Todas estas situaciones, remarcadas por qué eran derrotas que se habían cosechado ante los mejores equipos de la competición y los aspirantes a hacerse con el hacían prever que el destino de España iba a estar muy lejos del ansiado trofeo que daría paso a la triple corona.

La victoria ante Serbia por con un gran Sergio Rodríguez por 30 puntos tras finalizar 90-60, nos hacía soñar con alcanzar la final a pesar de encontrarnos con Francia. Sin embargo, y al igual que en el libro de García Márquez la muerte estaba anunciada por los acontecimientos anteriores.

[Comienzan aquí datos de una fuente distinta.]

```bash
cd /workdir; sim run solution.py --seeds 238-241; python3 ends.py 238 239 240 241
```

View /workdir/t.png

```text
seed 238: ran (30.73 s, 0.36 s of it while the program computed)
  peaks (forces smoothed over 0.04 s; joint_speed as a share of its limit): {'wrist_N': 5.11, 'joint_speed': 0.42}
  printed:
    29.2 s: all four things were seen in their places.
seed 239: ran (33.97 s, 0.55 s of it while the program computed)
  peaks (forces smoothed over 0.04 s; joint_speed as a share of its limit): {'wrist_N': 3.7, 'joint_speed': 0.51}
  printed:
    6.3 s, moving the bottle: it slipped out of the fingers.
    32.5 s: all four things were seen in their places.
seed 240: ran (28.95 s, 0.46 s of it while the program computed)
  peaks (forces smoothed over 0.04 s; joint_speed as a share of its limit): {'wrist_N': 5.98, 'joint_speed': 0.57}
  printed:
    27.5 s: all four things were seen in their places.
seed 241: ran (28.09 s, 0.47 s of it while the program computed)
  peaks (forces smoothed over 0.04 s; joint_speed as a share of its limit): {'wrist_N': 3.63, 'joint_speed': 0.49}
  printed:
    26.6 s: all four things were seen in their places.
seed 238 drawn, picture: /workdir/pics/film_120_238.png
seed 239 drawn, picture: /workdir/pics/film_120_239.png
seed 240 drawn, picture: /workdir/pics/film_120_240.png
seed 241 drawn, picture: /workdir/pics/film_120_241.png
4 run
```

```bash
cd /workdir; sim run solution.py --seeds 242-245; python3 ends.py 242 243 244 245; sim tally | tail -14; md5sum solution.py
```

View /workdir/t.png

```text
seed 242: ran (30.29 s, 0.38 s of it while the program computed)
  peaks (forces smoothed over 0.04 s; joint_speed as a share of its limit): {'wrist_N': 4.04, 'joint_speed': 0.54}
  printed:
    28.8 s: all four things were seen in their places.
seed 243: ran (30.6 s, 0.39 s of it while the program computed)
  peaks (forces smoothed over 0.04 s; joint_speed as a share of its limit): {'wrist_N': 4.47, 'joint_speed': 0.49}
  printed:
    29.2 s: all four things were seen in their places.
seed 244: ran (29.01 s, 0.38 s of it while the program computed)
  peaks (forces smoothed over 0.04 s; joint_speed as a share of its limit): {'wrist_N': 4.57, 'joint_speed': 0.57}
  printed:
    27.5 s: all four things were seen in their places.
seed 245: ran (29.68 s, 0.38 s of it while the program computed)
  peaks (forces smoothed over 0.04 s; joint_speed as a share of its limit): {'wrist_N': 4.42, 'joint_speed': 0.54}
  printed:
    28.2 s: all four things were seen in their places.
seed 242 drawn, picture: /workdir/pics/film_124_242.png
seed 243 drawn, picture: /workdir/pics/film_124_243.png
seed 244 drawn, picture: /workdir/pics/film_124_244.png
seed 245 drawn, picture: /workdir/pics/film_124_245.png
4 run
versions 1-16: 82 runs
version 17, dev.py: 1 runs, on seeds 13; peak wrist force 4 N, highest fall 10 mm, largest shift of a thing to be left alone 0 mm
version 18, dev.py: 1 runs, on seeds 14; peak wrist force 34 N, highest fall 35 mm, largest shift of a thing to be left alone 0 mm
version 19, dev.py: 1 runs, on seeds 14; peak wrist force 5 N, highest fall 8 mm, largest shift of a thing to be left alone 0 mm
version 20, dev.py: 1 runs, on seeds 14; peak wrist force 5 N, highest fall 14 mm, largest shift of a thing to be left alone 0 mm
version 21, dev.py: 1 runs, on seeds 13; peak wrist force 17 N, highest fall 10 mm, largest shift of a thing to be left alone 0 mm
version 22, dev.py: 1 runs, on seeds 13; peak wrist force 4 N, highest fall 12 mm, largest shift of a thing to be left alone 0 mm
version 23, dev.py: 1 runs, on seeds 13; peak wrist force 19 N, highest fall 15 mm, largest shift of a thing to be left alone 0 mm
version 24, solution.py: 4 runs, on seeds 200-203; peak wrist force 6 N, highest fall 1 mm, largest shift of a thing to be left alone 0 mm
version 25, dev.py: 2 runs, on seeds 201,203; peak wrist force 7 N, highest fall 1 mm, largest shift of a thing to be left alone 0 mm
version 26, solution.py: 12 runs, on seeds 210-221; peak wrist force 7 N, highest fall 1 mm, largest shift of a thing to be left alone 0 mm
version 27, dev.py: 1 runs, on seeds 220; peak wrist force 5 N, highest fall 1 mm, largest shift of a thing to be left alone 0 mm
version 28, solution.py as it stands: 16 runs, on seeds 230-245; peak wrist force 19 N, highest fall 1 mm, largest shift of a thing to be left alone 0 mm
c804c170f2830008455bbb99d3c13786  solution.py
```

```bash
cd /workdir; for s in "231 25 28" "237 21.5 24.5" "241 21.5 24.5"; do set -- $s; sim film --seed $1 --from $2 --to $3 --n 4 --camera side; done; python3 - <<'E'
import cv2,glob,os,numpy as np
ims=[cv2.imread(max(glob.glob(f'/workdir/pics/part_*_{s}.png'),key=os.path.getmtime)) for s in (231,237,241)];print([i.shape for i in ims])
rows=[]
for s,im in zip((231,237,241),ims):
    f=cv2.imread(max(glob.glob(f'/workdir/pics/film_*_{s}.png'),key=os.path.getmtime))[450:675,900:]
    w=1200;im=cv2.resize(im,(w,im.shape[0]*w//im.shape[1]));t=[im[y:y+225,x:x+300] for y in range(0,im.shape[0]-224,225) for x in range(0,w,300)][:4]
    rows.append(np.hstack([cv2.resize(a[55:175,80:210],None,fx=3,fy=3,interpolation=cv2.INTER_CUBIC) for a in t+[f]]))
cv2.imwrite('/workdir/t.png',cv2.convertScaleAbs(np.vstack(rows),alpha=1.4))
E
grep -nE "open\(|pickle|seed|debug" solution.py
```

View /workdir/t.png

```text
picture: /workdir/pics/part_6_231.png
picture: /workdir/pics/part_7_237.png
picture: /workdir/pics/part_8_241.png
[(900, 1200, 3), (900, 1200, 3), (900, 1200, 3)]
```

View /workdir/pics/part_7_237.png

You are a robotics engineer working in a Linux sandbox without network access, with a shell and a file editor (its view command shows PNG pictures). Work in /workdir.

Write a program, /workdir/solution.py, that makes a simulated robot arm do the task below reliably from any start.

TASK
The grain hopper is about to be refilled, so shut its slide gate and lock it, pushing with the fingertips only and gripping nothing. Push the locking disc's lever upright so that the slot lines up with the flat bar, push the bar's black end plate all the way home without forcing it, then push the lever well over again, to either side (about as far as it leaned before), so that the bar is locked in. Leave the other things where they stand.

Si en el libro del escritor sudamericano los asesinos anuncian su acto antes de cometerlo el partido ante los franceses, liderados por Tony Parker, tenía marcada las mismas señas de los duelos ante los griegos, eslovenos o italianos. Un dominio y hasta ventaja a la hora de llegar al descanso, pero tras él, los de Orenga se desploman de nuevo para acabar otra vez sucumbiendo y firmando la crónica de una muerte anunciada.